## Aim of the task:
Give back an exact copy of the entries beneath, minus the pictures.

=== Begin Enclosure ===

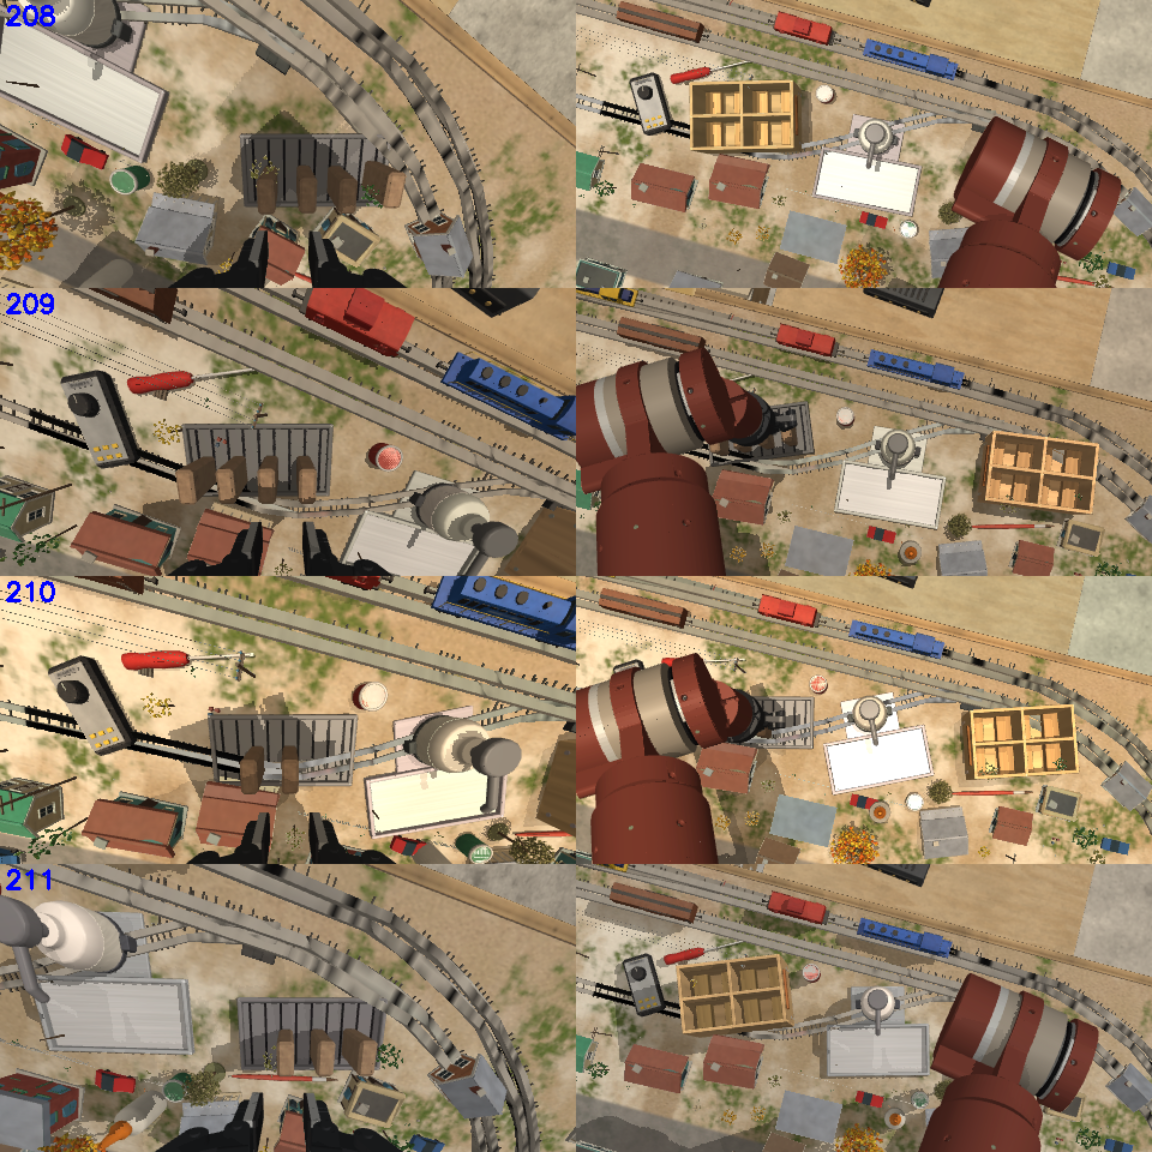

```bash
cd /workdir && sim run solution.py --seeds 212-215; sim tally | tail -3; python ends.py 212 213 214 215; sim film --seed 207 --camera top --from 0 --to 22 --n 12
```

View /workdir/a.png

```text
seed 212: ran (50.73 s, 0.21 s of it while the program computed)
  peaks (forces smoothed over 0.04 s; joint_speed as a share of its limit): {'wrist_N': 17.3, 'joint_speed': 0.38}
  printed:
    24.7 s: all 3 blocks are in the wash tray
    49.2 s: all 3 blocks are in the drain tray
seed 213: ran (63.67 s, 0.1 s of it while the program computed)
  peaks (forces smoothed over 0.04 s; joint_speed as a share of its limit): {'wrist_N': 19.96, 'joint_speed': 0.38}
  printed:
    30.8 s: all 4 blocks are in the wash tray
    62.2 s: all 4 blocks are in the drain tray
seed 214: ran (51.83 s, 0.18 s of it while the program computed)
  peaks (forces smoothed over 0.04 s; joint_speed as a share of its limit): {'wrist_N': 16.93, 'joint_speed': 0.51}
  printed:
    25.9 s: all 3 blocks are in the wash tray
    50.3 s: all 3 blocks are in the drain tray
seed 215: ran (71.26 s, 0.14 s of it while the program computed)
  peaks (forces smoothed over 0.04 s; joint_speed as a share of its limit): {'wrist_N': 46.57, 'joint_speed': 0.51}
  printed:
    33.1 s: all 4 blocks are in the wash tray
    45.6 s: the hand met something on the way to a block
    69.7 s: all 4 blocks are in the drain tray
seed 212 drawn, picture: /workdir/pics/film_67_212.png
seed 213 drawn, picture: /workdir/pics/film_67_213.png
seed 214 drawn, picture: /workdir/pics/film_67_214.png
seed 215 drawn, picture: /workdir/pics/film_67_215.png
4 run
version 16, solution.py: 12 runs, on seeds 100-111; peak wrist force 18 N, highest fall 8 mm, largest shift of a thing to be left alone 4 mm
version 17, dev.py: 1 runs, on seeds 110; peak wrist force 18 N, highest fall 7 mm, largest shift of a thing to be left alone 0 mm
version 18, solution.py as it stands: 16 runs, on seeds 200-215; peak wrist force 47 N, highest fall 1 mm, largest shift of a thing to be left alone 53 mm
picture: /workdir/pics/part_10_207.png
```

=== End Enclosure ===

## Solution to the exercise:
```bash
cd /workdir && sim run solution.py --seeds 212-215; sim tally | tail -3; python ends.py 212 213 214 215; sim film --seed 207 --camera top --from 0 --to 22 --n 12
```

View /workdir/a.png

```text
seed 212: ran (50.73 s, 0.21 s of it while the program computed)
  peaks (forces smoothed over 0.04 s; joint_speed as a share of its limit): {'wrist_N': 17.3, 'joint_speed': 0.38}
  printed:
    24.7 s: all 3 blocks are in the wash tray
    49.2 s: all 3 blocks are in the drain tray
seed 213: ran (63.67 s, 0.1 s of it while the program computed)
  peaks (forces smoothed over 0.04 s; joint_speed as a share of its limit): {'wrist_N': 19.96, 'joint_speed': 0.38}
  printed:
    30.8 s: all 4 blocks are in the wash tray
    62.2 s: all 4 blocks are in the drain tray
seed 214: ran (51.83 s, 0.18 s of it while the program computed)
  peaks (forces smoothed over 0.04 s; joint_speed as a share of its limit): {'wrist_N': 16.93, 'joint_speed': 0.51}
  printed:
    25.9 s: all 3 blocks are in the wash tray
    50.3 s: all 3 blocks are in the drain tray
seed 215: ran (71.26 s, 0.14 s of it while the program computed)
  peaks (forces smoothed over 0.04 s; joint_speed as a share of its limit): {'wrist_N': 46.57, 'joint_speed': 0.51}
  printed:
    33.1 s: all 4 blocks are in the wash tray
    45.6 s: the hand met something on the way to a block
    69.7 s: all 4 blocks are in the drain tray
seed 212 drawn, picture: /workdir/pics/film_67_212.png
seed 213 drawn, picture: /workdir/pics/film_67_213.png
seed 214 drawn, picture: /workdir/pics/film_67_214.png
seed 215 drawn, picture: /workdir/pics/film_67_215.png
4 run
version 16, solution.py: 12 runs, on seeds 100-111; peak wrist force 18 N, highest fall 8 mm, largest shift of a thing to be left alone 4 mm
version 17, dev.py: 1 runs, on seeds 110; peak wrist force 18 N, highest fall 7 mm, largest shift of a thing to be left alone 0 mm
version 18, solution.py as it stands: 16 runs, on seeds 200-215; peak wrist force 47 N, highest fall 1 mm, largest shift of a thing to be left alone 53 mm
picture: /workdir/pics/part_10_207.png
```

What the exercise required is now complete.